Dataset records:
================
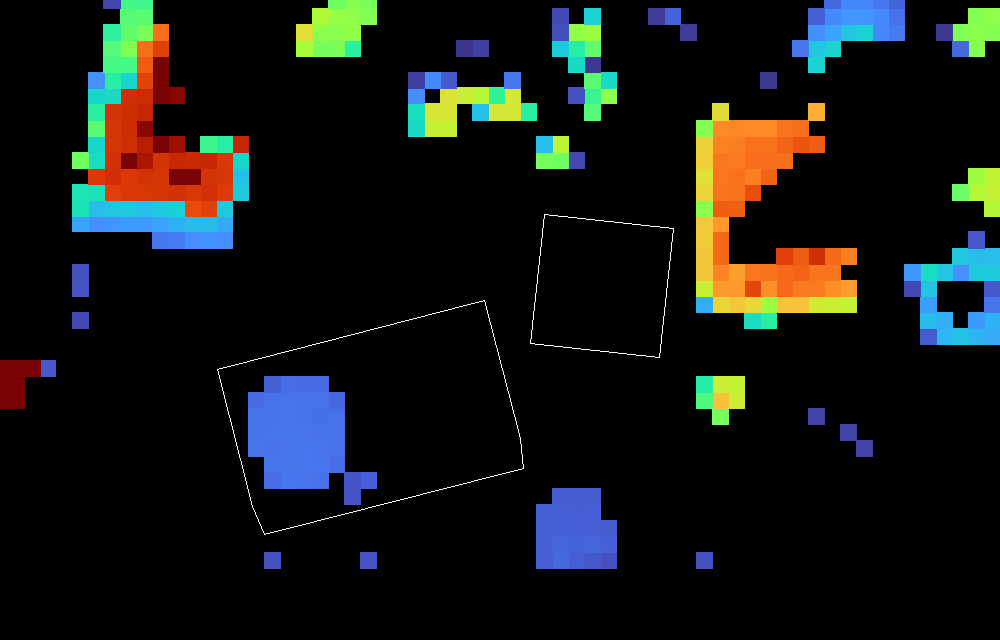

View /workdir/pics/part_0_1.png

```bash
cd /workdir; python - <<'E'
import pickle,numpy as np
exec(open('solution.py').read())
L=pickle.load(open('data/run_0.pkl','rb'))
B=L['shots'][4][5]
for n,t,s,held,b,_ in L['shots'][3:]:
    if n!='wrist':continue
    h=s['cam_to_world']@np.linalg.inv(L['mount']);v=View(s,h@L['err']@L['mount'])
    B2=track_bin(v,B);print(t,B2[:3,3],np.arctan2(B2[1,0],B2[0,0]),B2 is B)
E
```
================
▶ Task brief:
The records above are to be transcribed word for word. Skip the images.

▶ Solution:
View /workdir/pics/part_0_1.png

```bash
cd /workdir; python - <<'E'
import pickle,numpy as np
exec(open('solution.py').read())
L=pickle.load(open('data/run_0.pkl','rb'))
B=L['shots'][4][5]
for n,t,s,held,b,_ in L['shots'][3:]:
    if n!='wrist':continue
    h=s['cam_to_world']@np.linalg.inv(L['mount']);v=View(s,h@L['err']@L['mount'])
    B2=track_bin(v,B);print(t,B2[:3,3],np.arctan2(B2[1,0],B2[0,0]),B2 is B)
E
```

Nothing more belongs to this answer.